Monday, 16 March 2015

Last week's news

I wrote a couple of posts for the IEA last week on some topics you might be interested in. I forgot to mention them here at the time.

Firstly, I responded to some complaints about the new 'anti-sockpuppet clause', pointing out that the idea is to stop taxpayers' money being used to fund political campaigns, not to stop charities giving advice to politicians.

Secondly, I assessed the Guardian's claim that 'Australians are ditching cigarettes at record levels' thanks to plain packaging. As the chart below shows, tobacco sales are falling at the usual rate. If anything, plain packaging did its best to reverse that trend.




6 comments:

Christopher Snowdon said...

Does that chart take into account the rapidly expanding black market, Chris? Or are they the figures for official, tax paid sales?

Christopher Snowdon said...

It's only tax-paid sales so the rise in black market tobacco isn't included.

Christopher Snowdon said...

So given that we are told that the already large pre-PP black market has increased by 25% since the advent of PP, one could perhaps deduce that were illicit sales taken into account, that graph would have pretty much flat-lined after the tax hike. Do you have any estimated figures for black market sales? It would be interesting to create a chart which included them to see just how effective PP has been.

Christopher Snowdon said...

That chart says it all. Not simply that PP does not have the effect that Tobacco Control insists it does - the chart's simple and elegant refutation of their BS would be laughable were these people not stripping our freedoms away in pursuit of their obsession - but that every aspect of the so-called democracies of the west are corrupt.

Just what compelling evidence did UK MPs examine before voting in favour of this pointless and obscene law? Did it include this chart?

Christopher Snowdon said...

According to the KPMG report for the Aussie tobacco companies, illicit tobacco products accounted for 13.9% of total sales in 2013 and 11.8% in 2012 - so a 19% increase. Their figure for 2007 (the earliest given) was 8.7% illicit.

Mind you this masks a much greater increase in 'contraband' pre-made cigarettes (sumggled, but real, fags, I presume) of 148% in the same period. This was offest to a degree by a 31% decline in 'unbranded tobacco' - not clear why this happened.

So, make of these what you will. It doesn't appear to be enough to cause Chris's IEA chart to 'flat-line' though.

Chris, I'm not sure what to make of the data behind the IEA chart. I plotted the whole data series from December 1959, using annual totals as well as quarters, and it doesn't really show what might be expected. For example, the figures (which I take to be sales values - or tax take, perhaps) didn't really start to decline until 1983, stayed fairly level until 1990, then fell at a very rapid rate until 1997, when they pretty much levelled off again for the next 12 years or so, with an average decline of around 1% per annum.

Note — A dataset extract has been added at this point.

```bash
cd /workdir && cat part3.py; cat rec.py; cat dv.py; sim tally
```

The last 4 years have seen a further steepening of the decline with a fall of
7% from 2010 to 2011 (straight after a 25% tax hike), then 4% from 2011 to 2012, then only 2% from 2012 to 2013 (after PP was introduced) and finally another 7% from 2013 to 2014. Given that the last year followed another large (12.5% tax increase) I would venture to conclude that the big tax increases both had an obvious impact, but the packaging change had negligible effect. Having said this, there is an awful lot of noise in terms of possible reasons for declines in tobacco. The KPMG report lists all of the states' anti-tobacco interventions as well as the national ones, and there are so very many that it is too messy to point the finger at any one.

I would like to find out, though, what happened in 1990 to cause such a steep and long-term decline in sales. Especially so, given that this decline was proceded - and followed - by long periods of relatively little change.

We really need to look at all of the data in the round, with these ($) trends, alongside the volume sales trends (also reported by KPMG) and the various surveys reporting on smoking status. I suspect, (based only on quick visual inspection) that the combination of all of these will provide solid evidence that packaging changes have had no material effect on tobacco sales and usage.

But my oh my, aren't the Aussie DoH spinning like crazy, cherry-picking data and trying to make silk purses out of sow's ear surveys? They are on a par with our DoH in the blatant mendacity stakes.

Christopher Snowdon said...

Excellent work and research Chris. It boggles the mind how politicians (or, more to the point, the reasonably smart aides who are supposed to research and advise them) can get hit, over, and over, and over again with information such as embodied in that graph and STILL not understand that virtually everything they hear from Antismokers today is a pack of lies. How much clearer could we actually make it???